Adult patients who received liver and kidney transplants at Rush University Medical Center had better-than-expected survival rates a year later, according to a new report, including a 95.45 percent one-year survival rate for liver transplant recipients and a 96.92 percent rate for recipients of a kidney transplant from a deceased donor.
“While these rates makes Rush’s program unique to Chicago and among the nation’s best, we continually seek improvement in our plans and in how we care for our patients,” said Dr. Martin Hertl, director of the Rush Solid Organ Transplant Program and section chief of transplant surgery at Rush.
“The success we found is in having a multidisciplinary team to collaborate on every aspect of a patient’s care.”
“Everything about what they did is just top shelf,” says Eddie Johnson, superintendent of the Chicago Police Department, of the transplant team at Rush. A kidney transplant recipient, Johnson discussed his experience at the recent 2018 Transplant Symposium held at Rush, along with his son and kidney donor, Daniel Johnson, a Chicago police officer, in the video at the bottom of this page.

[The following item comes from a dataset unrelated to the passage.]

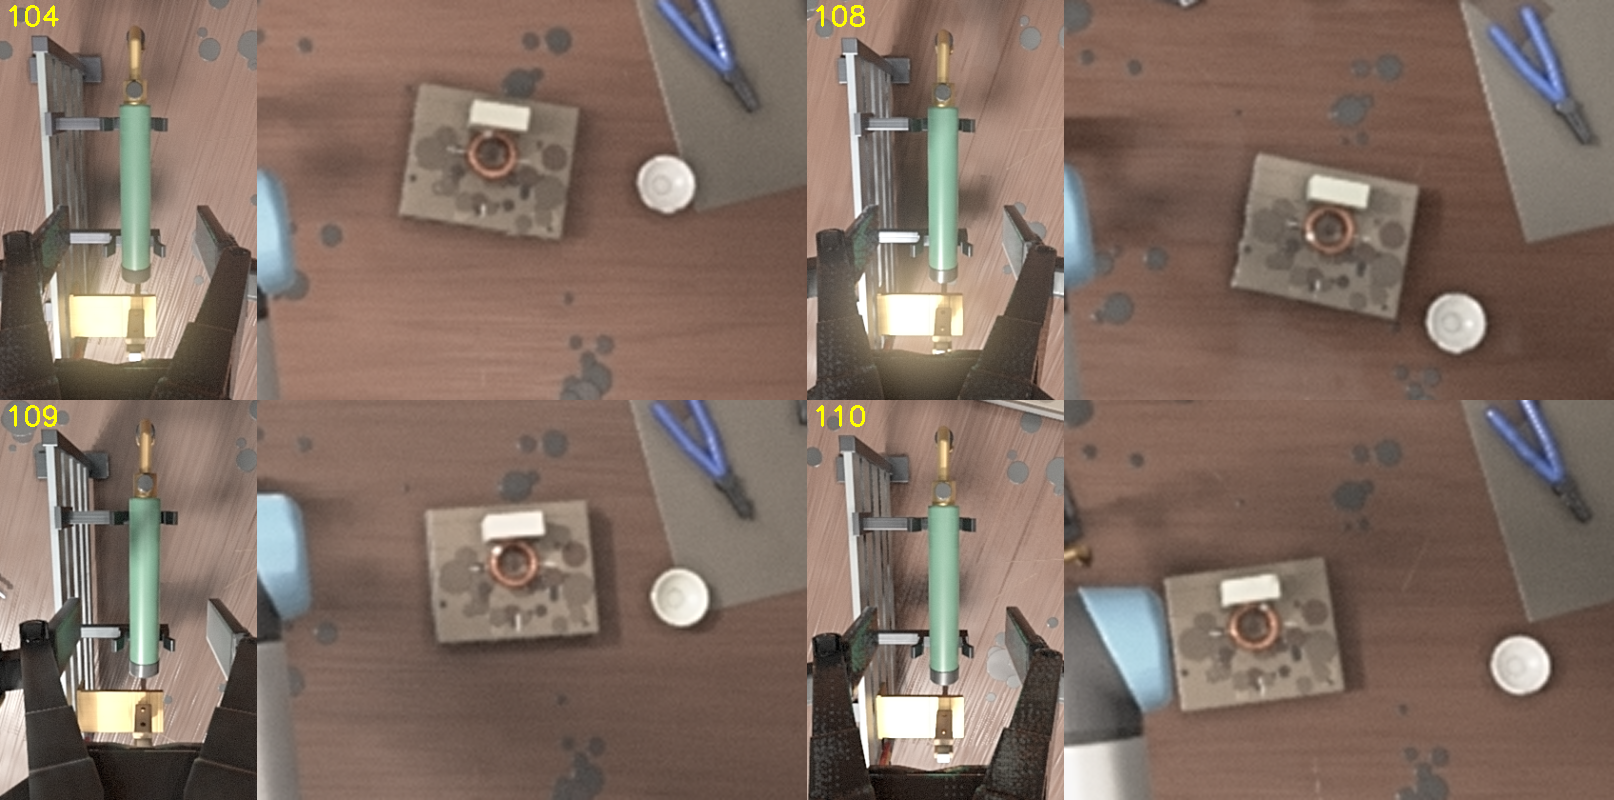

Data helps patients when searching for a transplant program
The data for patient survival rates one year after transplant come from the latest 5-tier system report by the Scientific Registry of Transplant Recipients (SRTR) released on Oct. 9. SRTR provides data on organ transplantation that is used to help prospective patients make decisions about which transplant program to choose.
Every six months, SRTR releases data about organ transplant activity in the United States. The most recent spring data, includes outcomes for transplants that occurred from January 1, 2015 through June 30, 2017. (SRTR is operated by a division of the nonprofit Minneapolis Medical Research Foundation under contract with the Division of Transplantation of the U.S. Department of Health and Human Services.)
According to the transplant data, the living donor kidney transplant program at Rush continues to achieve 100 percent one-year graft (organ) and patient survival rates, as it has since 2014. Additionally, the kidney-pancreas program maintains its 100 percent organ and patient survival rates.
“It’s very difficult to reduce something that is as complicated as transplant to a grade or score; but when using the survival rate to measure the success of the program, it shows that Rush is one of the best in the nation,” said Dr. Nancy Reau, chief of the Section of Hepatology at Rush and associate director of the Rush Solid Organ Transplant Program.
Outcome data is one key measurement tool in determining quality health care. This data can include mortality rates, patient safety indicators and readmission rates. Designations and certifications by official health care accrediting organizations also provide information about when a hospital goes above the norm to provide a higher quality of care.
Team approach helps keep patients healthy
Transplant patients receive an evaluation and medical tests and are set up with a team of health care providers that may include a pre-transplant nurse coordinator, hepatologist, nephrologist, transplant surgeon, cardiologist, medical assistant, social worker, pharmacist, dietician, financial coordinator and other team members.
“From the moment a patient comes to Rush, several individuals are in contact with the person. Having each of these key providers on a patient’s care team will help identify and resolve issues that may arise to help keep each patient as healthy as possible,” said Reau.
“While we have an excellent team in place, the success of our program couldn’t happen without the wonderful people who donate their organs as living donors or by signing organ donor cards in the event of sudden death.”